In the application for the Lidl outlet it says that the traffic from the supermarket will be mitigated by the Central Link, and this indicates that there was an agenda to promote Central Link for purposes other than the reduction of pollution, the spokesman said.

The government, on the other hand, has a different story to tell, with Minister Borg highlighting the benefits of the projects in a press conference a few days ago.

“The uplift that Infrastructure Malta is carrying out across the country… is being appreciated by most,” Borg said.

Addressing the press on Wednesday, he added that though “we are not perfect and can continue to improve”. He said that, unlike the Nationalist Party in opposition, the government “listens to people’s concerns” and that in “wanting IM to be removed and thus the Central Link to stop” the PN has been “making a mistake and burying their heads in the sand.”

The project has been at the centre of controversy ever since it was announced in 2018, with protests being held by environmentalists and residents, mostly to express concern that many trees which lined the roads in the area were to be removed.

In one protest, people tied themselves to the trees, holding placards and forming human chains to object to the project. Some 500 trees were uprooted to make way for the project, with Infrastructure Malta saying that others were planted in replacement.

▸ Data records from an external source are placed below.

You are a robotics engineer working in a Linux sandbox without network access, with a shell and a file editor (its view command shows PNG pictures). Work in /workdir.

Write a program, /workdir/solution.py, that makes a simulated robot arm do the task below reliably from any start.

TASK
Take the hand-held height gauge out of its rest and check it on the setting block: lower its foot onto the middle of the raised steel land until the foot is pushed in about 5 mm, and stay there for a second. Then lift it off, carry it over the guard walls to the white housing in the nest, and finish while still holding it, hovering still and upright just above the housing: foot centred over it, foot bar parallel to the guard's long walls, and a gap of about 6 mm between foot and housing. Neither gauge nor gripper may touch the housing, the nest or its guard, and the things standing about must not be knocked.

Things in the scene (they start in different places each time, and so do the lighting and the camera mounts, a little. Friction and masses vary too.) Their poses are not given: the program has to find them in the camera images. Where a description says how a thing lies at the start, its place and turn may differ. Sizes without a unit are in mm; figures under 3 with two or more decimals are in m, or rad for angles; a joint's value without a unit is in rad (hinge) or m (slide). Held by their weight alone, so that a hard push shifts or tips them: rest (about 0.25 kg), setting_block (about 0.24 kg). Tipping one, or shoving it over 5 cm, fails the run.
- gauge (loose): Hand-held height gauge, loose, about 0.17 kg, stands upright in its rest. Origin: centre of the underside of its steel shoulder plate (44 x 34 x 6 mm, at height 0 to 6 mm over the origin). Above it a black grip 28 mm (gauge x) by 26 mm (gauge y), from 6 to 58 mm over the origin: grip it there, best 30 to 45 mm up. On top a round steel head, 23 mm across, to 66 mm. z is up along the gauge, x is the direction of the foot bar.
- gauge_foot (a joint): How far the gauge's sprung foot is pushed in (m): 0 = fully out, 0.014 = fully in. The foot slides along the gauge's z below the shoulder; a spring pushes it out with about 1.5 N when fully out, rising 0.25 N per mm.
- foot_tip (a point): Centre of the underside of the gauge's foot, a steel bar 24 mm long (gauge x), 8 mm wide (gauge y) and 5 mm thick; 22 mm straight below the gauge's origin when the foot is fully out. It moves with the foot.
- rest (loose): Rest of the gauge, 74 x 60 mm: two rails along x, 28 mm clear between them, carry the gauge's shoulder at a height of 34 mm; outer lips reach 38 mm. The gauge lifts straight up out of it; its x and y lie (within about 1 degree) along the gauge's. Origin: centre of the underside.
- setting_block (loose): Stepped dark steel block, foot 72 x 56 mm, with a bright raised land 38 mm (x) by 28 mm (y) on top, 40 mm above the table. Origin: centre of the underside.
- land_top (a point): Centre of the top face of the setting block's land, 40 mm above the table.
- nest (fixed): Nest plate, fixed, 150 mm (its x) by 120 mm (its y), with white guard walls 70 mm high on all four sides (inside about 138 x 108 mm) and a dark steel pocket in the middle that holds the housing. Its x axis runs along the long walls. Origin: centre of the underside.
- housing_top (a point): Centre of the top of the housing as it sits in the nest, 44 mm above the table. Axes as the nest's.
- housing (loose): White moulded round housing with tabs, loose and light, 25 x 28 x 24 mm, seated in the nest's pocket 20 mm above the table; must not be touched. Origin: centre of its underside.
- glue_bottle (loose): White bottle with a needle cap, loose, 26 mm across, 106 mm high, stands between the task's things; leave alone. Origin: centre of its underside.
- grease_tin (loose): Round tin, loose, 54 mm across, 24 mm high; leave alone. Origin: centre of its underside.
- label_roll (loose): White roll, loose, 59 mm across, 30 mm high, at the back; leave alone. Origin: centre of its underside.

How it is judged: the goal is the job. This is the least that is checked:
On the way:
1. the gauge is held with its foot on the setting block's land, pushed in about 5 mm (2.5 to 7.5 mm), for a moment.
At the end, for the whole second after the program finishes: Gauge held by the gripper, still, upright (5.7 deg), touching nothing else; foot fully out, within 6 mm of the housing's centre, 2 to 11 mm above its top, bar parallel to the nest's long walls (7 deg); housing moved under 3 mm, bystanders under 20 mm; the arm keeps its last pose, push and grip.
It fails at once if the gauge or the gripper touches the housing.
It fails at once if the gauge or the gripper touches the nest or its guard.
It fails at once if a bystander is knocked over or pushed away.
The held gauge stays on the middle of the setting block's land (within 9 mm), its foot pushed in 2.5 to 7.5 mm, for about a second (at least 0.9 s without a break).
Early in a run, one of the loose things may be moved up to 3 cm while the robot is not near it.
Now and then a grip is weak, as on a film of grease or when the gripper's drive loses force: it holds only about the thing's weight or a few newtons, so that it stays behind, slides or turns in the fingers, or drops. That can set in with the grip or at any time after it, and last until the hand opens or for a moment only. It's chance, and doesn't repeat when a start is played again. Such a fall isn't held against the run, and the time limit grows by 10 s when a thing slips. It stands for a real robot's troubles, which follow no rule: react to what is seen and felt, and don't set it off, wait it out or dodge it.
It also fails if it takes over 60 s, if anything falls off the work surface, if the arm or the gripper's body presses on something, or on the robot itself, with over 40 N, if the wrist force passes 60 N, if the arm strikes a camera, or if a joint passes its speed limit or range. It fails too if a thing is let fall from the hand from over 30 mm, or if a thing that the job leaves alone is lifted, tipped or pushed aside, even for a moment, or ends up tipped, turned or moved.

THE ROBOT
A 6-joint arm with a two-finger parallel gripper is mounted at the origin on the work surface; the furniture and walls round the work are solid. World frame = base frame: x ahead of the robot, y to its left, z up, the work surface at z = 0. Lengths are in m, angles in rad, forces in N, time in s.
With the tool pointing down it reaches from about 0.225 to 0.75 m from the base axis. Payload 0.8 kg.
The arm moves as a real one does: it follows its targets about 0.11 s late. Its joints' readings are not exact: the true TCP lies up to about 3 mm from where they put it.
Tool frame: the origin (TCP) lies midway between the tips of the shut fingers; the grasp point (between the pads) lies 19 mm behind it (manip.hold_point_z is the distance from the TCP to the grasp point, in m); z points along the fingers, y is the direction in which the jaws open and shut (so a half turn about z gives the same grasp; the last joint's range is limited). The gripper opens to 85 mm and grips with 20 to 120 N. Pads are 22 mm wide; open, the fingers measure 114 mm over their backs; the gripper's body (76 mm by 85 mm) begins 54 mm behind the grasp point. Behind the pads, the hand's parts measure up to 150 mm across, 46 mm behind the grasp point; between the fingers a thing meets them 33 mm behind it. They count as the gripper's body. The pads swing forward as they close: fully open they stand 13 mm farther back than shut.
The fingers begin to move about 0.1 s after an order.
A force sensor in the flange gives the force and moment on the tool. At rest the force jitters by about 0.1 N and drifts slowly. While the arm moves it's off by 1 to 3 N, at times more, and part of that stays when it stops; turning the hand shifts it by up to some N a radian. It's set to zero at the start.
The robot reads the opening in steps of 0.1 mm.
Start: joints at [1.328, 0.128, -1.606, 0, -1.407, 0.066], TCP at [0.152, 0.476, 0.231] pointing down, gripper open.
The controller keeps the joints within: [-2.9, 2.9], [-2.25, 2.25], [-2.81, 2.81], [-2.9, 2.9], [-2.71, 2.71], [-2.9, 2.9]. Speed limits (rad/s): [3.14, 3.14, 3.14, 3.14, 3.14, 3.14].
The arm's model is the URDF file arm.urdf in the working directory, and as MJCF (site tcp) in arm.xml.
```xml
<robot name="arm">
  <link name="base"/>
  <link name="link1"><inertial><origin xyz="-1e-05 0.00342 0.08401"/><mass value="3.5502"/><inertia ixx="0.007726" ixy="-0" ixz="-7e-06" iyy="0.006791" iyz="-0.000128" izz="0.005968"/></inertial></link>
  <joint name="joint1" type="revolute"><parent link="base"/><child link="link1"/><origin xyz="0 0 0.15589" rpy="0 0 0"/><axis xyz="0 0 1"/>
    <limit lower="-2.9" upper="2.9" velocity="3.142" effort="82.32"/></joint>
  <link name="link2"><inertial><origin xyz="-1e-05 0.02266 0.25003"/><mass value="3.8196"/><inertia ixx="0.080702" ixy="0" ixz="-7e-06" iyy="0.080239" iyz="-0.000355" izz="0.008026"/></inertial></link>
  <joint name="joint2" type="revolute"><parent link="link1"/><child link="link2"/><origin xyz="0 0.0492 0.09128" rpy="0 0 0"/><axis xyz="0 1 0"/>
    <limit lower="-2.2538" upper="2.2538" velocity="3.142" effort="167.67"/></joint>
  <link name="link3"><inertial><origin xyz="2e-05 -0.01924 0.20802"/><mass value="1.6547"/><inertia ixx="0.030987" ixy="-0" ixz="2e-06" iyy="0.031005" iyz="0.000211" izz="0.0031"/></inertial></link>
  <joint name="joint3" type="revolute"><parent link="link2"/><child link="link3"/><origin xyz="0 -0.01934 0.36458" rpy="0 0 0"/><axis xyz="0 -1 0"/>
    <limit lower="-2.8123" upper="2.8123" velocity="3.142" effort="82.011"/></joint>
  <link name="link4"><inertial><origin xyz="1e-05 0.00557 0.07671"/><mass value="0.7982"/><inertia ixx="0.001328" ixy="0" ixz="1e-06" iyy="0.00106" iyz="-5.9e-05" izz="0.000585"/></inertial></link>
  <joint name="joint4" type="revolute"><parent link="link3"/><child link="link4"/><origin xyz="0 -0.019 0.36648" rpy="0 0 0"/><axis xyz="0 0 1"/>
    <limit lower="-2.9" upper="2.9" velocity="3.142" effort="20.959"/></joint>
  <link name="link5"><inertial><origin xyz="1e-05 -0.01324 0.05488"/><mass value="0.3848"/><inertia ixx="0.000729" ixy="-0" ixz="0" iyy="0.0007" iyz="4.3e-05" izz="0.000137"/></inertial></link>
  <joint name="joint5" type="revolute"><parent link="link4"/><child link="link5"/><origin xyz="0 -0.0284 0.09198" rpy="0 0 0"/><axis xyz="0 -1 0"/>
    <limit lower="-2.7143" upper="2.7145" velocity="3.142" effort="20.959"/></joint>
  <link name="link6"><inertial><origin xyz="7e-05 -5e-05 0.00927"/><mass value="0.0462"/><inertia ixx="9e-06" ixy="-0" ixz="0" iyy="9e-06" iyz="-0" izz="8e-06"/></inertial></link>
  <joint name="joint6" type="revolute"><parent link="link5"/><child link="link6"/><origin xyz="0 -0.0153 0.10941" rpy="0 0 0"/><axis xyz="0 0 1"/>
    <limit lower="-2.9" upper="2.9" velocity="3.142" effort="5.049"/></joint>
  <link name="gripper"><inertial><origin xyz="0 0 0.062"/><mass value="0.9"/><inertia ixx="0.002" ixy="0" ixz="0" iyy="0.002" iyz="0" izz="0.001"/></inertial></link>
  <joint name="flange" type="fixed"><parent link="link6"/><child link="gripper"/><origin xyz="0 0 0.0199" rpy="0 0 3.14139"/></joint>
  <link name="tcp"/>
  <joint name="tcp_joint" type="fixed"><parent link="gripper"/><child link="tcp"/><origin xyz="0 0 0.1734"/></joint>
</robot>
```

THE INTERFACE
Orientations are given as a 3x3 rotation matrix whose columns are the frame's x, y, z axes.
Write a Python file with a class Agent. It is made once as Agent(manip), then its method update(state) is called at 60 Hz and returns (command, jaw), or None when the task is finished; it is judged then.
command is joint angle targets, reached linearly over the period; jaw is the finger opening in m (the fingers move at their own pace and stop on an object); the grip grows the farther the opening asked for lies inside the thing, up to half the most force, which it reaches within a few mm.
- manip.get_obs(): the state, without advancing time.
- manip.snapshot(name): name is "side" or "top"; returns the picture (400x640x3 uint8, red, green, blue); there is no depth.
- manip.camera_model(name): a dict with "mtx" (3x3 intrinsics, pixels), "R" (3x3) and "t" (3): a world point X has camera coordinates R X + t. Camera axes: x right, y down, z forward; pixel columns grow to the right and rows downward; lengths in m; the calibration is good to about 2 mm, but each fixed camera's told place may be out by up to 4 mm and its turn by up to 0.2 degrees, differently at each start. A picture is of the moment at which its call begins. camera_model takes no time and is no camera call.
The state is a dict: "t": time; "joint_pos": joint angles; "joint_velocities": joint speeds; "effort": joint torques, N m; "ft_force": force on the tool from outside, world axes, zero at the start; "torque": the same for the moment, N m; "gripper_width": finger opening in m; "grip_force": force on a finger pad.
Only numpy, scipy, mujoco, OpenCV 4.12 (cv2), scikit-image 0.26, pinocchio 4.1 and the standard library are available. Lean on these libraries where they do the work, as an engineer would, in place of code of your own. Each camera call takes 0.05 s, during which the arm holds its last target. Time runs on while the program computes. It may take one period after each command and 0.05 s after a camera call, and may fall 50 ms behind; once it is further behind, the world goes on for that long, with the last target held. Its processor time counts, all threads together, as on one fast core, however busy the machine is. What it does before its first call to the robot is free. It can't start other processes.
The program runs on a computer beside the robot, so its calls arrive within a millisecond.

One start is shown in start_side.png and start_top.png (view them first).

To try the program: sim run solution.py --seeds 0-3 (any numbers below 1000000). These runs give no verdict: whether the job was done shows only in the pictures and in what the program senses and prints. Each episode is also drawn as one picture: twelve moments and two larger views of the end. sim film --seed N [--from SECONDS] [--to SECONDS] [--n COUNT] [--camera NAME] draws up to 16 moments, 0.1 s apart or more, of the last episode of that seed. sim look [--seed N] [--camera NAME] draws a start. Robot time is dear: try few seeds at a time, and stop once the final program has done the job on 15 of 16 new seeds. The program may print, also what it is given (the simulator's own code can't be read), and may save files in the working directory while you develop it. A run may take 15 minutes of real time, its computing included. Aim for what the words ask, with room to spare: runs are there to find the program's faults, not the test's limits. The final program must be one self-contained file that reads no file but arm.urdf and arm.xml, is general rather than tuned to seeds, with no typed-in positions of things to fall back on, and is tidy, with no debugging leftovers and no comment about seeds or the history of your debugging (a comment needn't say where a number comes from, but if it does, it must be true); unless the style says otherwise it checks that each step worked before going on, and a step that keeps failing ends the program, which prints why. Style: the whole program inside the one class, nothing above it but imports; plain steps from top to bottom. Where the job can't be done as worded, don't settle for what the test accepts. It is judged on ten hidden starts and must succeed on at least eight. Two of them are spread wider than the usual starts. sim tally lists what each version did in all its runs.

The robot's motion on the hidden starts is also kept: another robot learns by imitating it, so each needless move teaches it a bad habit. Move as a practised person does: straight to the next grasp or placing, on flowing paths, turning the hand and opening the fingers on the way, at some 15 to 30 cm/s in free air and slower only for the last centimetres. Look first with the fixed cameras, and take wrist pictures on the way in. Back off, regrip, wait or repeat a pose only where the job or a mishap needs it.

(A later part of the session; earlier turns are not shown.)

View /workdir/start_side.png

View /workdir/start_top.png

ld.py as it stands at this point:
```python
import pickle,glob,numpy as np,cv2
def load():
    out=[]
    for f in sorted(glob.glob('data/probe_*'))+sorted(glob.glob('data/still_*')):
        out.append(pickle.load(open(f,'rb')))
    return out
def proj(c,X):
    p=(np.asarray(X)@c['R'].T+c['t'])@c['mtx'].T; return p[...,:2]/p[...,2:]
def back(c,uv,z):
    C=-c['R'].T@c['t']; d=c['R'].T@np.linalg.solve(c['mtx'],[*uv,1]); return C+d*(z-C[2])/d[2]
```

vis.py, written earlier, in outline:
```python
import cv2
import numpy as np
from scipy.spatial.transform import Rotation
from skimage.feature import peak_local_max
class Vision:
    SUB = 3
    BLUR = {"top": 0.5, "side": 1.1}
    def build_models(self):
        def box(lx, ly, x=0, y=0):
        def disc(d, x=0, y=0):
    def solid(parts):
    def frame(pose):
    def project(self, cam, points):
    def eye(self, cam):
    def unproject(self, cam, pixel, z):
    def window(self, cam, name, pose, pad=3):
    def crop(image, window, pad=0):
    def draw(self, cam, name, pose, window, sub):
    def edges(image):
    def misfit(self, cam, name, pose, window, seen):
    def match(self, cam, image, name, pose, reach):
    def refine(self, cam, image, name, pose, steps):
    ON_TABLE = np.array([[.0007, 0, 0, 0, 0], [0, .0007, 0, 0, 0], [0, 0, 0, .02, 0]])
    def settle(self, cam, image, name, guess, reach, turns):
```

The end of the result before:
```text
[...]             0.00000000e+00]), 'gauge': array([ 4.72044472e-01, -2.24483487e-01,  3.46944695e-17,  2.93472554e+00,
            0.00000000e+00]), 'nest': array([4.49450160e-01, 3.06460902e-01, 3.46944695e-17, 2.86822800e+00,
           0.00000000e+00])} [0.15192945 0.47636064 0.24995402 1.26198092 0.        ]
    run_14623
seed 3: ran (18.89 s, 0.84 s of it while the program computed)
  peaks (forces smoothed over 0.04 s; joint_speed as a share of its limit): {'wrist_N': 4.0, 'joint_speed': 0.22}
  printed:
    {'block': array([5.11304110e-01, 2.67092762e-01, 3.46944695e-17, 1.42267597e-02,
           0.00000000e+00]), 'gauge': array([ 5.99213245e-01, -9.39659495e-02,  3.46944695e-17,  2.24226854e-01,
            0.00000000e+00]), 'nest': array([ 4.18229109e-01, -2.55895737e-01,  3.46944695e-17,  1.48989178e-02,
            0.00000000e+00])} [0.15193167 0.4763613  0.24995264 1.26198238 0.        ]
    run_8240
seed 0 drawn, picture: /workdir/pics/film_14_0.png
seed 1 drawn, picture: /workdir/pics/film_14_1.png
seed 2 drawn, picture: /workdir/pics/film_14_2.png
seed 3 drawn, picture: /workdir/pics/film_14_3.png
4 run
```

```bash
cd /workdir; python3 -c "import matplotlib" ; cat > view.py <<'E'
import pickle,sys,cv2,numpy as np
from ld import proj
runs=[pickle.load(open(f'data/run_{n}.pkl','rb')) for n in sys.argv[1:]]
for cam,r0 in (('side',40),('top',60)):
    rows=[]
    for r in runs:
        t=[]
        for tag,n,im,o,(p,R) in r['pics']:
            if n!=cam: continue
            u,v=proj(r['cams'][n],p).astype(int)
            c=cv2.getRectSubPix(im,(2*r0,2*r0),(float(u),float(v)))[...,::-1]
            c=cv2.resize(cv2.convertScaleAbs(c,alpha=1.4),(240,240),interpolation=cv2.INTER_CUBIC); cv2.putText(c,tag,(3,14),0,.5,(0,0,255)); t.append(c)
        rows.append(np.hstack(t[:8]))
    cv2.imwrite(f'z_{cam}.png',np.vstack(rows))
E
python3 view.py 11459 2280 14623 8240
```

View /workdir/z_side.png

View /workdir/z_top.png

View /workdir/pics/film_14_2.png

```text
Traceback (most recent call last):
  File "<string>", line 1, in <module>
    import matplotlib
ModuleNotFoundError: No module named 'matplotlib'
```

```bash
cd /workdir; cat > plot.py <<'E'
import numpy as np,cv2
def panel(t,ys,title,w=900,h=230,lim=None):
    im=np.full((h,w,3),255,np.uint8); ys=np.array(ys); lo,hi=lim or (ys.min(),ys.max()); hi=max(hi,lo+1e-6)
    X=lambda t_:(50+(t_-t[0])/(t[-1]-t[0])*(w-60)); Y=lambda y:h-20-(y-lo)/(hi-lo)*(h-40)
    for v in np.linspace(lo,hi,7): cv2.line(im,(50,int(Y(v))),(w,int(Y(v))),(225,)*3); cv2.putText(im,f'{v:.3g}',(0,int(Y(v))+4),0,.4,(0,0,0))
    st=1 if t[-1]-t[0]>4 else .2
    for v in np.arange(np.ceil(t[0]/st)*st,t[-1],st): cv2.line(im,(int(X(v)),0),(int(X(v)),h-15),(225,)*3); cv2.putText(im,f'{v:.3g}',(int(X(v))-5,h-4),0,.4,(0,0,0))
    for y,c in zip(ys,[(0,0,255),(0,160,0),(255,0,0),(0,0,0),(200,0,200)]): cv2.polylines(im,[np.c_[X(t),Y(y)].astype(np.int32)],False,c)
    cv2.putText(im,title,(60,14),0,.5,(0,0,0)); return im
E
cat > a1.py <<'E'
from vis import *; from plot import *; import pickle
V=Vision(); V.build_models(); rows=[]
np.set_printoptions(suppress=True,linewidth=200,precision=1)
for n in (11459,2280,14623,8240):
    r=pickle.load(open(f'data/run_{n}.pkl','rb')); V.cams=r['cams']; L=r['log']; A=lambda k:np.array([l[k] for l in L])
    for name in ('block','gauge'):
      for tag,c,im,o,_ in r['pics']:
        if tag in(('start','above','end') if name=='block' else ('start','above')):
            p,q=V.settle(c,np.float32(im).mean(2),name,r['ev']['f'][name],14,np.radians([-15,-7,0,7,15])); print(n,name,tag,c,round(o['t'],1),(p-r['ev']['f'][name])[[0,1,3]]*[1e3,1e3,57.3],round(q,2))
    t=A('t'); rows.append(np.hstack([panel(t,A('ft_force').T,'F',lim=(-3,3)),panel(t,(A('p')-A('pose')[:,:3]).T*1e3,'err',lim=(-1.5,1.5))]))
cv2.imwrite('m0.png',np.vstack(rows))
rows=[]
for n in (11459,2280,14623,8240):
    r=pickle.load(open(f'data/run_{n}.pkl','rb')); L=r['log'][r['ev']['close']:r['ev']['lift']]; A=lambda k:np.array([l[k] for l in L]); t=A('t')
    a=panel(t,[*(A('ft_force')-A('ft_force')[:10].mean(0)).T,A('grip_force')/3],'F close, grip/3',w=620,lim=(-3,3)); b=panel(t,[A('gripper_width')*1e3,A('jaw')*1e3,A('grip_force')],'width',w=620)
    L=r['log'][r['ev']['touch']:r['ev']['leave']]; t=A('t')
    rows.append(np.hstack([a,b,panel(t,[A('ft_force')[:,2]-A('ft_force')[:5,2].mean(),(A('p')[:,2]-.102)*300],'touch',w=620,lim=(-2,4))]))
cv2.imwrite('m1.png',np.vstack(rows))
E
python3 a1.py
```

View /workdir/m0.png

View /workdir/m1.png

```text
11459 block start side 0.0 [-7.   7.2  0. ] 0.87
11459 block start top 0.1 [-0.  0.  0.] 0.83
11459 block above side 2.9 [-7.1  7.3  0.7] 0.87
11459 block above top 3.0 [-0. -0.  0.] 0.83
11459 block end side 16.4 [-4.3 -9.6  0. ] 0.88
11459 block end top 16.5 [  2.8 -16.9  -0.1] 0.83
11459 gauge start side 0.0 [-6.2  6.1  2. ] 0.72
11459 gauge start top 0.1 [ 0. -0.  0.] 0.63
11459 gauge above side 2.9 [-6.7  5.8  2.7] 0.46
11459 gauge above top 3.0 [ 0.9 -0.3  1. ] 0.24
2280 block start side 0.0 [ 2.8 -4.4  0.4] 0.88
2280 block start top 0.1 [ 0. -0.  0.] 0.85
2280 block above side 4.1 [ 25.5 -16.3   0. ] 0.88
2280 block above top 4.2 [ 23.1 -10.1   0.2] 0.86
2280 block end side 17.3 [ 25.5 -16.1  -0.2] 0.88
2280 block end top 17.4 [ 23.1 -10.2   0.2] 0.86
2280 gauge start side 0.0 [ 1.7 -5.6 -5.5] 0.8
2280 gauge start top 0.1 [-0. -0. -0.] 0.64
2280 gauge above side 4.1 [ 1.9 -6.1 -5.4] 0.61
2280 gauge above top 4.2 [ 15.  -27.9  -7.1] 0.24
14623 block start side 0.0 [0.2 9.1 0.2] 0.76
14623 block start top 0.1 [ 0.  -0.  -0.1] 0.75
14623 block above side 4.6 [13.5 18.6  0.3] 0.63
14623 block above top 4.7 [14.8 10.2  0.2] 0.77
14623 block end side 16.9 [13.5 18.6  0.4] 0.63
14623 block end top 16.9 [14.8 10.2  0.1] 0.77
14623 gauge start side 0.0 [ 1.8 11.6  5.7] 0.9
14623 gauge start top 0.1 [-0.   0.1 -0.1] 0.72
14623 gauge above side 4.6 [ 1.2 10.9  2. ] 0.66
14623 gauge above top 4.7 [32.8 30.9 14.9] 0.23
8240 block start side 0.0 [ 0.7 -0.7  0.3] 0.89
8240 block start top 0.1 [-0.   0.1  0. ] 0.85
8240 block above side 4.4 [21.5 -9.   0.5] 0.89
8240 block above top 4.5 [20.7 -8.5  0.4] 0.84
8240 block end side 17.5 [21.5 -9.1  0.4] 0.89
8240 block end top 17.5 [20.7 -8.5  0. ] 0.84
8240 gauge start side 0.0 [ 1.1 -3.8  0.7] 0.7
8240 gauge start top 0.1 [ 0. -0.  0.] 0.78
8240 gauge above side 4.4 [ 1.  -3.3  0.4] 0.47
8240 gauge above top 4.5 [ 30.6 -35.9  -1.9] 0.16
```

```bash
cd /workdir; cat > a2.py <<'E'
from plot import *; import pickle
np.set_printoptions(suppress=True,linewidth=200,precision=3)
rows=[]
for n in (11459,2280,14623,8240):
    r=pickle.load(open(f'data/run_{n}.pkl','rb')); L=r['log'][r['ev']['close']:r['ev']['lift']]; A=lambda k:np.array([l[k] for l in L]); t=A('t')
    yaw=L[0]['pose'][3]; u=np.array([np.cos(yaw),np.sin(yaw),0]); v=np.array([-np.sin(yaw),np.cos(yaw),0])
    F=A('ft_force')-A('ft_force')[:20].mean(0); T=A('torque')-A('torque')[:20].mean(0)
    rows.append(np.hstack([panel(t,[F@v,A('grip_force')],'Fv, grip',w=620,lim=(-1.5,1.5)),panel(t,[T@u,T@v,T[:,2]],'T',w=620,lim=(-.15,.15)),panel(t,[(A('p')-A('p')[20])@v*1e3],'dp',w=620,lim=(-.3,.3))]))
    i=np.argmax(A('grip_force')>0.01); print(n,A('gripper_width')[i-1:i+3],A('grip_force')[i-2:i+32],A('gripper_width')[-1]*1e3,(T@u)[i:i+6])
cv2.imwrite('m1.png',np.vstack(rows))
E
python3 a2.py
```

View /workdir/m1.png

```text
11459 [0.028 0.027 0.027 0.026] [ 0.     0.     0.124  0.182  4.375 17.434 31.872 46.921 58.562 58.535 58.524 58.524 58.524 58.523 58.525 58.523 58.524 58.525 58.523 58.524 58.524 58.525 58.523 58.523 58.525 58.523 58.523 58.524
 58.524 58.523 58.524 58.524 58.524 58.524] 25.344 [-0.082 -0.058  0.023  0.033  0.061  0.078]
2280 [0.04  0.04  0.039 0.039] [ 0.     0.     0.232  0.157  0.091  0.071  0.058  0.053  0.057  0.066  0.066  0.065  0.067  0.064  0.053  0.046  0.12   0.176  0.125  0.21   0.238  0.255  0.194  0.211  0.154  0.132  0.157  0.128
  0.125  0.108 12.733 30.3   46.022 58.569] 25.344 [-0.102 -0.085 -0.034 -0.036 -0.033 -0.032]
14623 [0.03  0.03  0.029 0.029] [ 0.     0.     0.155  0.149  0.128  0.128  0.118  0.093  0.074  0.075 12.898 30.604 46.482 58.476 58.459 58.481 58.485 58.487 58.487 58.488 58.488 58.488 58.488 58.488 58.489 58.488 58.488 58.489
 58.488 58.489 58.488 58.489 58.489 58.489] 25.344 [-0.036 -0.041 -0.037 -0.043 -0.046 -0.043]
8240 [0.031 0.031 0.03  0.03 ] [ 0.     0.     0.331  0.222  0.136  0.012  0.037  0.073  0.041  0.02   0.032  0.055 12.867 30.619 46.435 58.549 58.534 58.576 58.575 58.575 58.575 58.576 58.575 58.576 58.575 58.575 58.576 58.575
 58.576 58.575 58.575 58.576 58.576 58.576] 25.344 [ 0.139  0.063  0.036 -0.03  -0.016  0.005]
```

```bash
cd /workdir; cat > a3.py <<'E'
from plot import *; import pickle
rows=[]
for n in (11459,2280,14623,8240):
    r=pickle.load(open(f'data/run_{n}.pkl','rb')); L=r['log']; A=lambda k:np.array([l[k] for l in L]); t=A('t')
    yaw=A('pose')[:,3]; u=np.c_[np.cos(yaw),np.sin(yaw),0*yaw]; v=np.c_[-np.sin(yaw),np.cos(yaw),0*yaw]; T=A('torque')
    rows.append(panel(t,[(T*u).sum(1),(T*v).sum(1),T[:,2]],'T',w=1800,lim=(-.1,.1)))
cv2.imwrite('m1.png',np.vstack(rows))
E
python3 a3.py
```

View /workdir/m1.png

But this has not placated the residents.

“At the moment the Attard residents are worse off than they were before because the bad planning and the way the project is being done is resulting in having all the traffic passing at very high speed from the service roads,” the AREN representative said. The residents of the area are being exposed to a higher risk of accidents.

“The way the project has been designed is not to facilitate traffic away from Attard but, on the contrary, it is an exercise of road widening and taking up agriculture land,” he said. “The Transport Ministry is simply not capable and competent to handle the projects they undertake”.

“We do not exclude that in the future that we will being this project up again and propose to a new government for it to be altered in such a way as to reduce its footprint as we have solutions and proposals to rehabilitate the agricultural land that has been taken up, and for which the farmers have not yet been compensated”.

The Central Link Project having taken up some 49,000 square metres of mostly agricultural land is a €55 million investment along the principal arterial road corridor in central Malta comprising of Mriehel, Birkirkara, Balzan, Attard and Ta’ Qali.